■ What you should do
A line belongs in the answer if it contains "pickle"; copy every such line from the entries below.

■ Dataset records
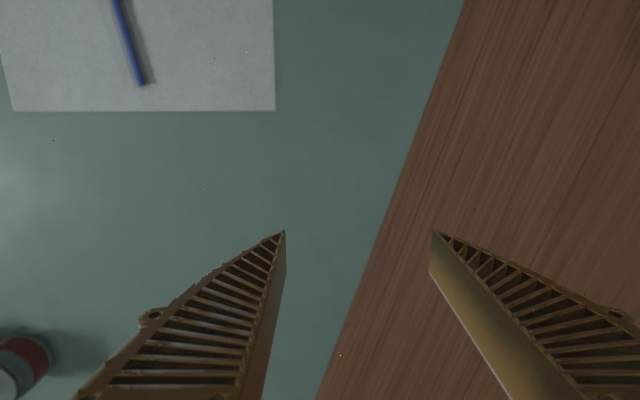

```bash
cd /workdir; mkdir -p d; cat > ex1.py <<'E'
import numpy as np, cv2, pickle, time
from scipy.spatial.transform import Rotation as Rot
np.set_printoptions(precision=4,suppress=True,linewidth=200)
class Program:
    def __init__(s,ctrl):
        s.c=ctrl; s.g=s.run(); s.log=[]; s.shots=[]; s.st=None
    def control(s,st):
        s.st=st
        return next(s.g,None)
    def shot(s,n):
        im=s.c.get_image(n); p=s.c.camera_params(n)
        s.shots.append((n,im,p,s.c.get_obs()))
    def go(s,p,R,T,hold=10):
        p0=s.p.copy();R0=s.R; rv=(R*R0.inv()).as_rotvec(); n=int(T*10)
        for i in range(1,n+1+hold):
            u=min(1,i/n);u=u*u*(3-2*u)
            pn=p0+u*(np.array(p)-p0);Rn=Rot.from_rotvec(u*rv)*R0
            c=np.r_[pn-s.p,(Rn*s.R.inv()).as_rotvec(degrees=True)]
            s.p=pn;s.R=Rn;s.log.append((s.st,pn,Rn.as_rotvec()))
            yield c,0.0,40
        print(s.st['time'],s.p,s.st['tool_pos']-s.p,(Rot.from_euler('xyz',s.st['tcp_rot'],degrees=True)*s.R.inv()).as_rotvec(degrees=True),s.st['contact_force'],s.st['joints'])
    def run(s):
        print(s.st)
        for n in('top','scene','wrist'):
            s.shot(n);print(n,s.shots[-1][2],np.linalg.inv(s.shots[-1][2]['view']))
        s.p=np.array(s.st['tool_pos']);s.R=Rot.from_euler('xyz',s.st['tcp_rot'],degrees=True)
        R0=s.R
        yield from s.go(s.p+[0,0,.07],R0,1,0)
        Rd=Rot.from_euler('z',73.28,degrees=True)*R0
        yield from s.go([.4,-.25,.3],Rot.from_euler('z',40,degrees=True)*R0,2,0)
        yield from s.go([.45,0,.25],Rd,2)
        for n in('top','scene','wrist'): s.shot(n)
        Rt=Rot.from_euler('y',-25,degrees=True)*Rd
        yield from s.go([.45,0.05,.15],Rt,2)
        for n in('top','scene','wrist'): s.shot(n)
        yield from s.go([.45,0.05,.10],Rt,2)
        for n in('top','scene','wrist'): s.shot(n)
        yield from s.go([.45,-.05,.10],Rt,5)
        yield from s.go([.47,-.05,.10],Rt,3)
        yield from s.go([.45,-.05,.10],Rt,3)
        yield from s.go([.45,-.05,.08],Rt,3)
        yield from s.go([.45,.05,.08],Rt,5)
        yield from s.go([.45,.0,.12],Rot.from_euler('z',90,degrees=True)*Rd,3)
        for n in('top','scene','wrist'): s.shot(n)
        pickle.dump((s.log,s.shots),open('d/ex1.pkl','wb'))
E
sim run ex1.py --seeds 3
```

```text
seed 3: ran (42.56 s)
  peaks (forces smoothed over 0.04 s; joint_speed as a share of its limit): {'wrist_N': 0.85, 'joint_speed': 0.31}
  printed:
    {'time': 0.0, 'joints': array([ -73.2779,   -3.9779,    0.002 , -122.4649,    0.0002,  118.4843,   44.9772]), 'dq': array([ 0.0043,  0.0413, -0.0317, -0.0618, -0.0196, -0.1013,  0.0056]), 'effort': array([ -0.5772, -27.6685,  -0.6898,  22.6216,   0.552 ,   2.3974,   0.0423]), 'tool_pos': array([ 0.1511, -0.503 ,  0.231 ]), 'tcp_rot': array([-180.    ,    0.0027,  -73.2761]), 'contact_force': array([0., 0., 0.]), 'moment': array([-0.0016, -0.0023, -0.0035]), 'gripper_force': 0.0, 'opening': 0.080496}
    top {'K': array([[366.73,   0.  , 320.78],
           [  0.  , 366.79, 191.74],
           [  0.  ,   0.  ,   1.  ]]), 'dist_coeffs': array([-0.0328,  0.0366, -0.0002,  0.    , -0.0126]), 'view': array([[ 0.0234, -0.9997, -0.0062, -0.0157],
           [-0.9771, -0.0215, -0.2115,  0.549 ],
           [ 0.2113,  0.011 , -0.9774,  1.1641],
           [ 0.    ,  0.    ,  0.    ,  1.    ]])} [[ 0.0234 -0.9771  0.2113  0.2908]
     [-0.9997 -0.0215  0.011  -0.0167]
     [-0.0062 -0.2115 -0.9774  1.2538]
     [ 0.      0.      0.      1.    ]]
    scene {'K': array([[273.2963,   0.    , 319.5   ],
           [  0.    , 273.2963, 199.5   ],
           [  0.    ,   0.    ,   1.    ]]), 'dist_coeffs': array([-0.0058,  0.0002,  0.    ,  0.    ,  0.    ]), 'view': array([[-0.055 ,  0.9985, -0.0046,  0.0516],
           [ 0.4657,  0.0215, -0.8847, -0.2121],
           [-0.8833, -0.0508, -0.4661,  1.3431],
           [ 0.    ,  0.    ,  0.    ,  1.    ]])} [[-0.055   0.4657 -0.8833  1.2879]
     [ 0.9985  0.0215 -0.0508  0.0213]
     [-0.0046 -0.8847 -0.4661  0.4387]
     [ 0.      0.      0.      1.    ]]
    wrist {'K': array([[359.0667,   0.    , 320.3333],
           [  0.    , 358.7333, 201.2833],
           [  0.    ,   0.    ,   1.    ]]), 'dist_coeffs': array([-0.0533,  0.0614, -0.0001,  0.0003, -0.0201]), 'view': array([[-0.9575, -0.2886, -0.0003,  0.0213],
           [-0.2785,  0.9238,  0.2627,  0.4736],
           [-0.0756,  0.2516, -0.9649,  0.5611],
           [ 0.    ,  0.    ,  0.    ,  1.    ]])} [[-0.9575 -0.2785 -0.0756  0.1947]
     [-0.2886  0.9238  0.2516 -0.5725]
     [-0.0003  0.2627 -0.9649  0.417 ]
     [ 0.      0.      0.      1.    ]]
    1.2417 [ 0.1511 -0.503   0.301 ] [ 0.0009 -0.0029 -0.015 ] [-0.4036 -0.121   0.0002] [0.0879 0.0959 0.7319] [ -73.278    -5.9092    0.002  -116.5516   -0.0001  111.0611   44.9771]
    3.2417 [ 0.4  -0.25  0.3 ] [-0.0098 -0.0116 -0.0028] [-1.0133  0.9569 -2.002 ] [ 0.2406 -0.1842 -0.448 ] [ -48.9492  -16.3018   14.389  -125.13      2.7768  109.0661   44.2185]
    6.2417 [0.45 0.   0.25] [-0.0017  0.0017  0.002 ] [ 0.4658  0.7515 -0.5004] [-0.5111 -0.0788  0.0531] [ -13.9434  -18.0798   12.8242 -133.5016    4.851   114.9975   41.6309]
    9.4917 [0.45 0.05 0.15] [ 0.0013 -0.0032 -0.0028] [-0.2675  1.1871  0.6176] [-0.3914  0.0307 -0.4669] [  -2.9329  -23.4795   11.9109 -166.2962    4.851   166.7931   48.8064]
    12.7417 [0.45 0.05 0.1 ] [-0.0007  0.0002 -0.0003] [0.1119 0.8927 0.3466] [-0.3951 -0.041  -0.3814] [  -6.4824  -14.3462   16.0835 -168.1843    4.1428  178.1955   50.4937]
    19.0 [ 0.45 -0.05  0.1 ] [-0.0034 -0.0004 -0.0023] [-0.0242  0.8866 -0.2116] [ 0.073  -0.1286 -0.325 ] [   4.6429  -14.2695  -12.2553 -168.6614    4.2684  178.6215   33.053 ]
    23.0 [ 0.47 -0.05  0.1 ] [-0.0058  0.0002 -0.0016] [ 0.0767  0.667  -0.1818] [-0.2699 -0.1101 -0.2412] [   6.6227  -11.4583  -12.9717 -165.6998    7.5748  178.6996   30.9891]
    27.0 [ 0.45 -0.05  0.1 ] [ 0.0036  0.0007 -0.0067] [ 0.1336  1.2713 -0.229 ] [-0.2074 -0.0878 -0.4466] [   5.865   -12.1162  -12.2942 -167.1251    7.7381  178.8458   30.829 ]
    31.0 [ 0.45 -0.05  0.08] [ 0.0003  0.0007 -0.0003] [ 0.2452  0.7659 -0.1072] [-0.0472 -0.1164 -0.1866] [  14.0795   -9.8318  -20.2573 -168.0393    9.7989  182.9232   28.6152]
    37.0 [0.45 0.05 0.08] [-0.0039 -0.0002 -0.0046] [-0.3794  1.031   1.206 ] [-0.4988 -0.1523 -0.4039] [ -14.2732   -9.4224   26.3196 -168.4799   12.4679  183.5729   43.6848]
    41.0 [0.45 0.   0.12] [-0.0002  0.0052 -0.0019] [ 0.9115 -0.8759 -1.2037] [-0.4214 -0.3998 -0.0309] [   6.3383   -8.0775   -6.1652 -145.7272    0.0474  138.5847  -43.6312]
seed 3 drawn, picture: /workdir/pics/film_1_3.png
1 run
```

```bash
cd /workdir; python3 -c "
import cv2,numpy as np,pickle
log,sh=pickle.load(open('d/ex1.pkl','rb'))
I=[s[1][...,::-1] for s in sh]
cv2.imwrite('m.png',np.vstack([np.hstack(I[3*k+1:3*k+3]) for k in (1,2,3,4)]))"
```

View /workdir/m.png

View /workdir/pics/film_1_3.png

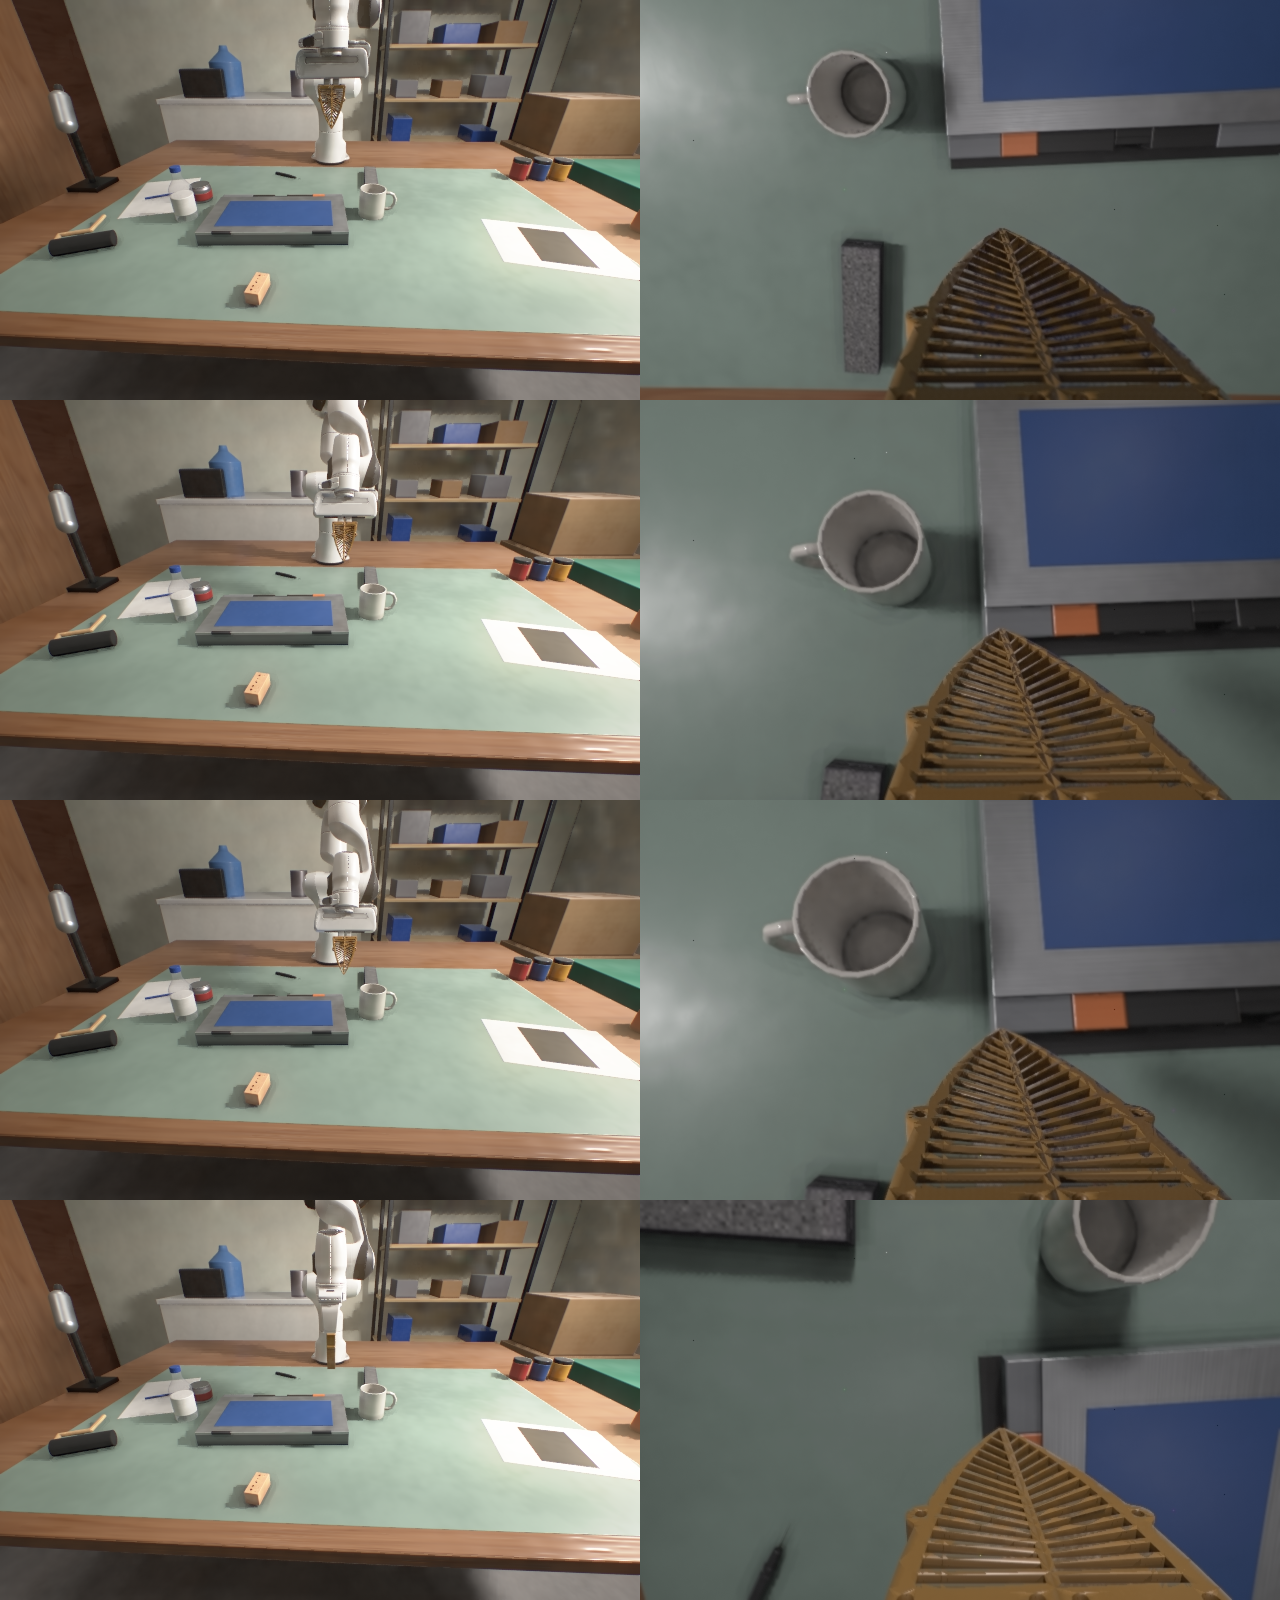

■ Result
import numpy as np, cv2, pickle, time
        pickle.dump((s.log,s.shots),open('d/ex1.pkl','wb'))
import cv2,numpy as np,pickle
log,sh=pickle.load(open('d/ex1.pkl','rb'))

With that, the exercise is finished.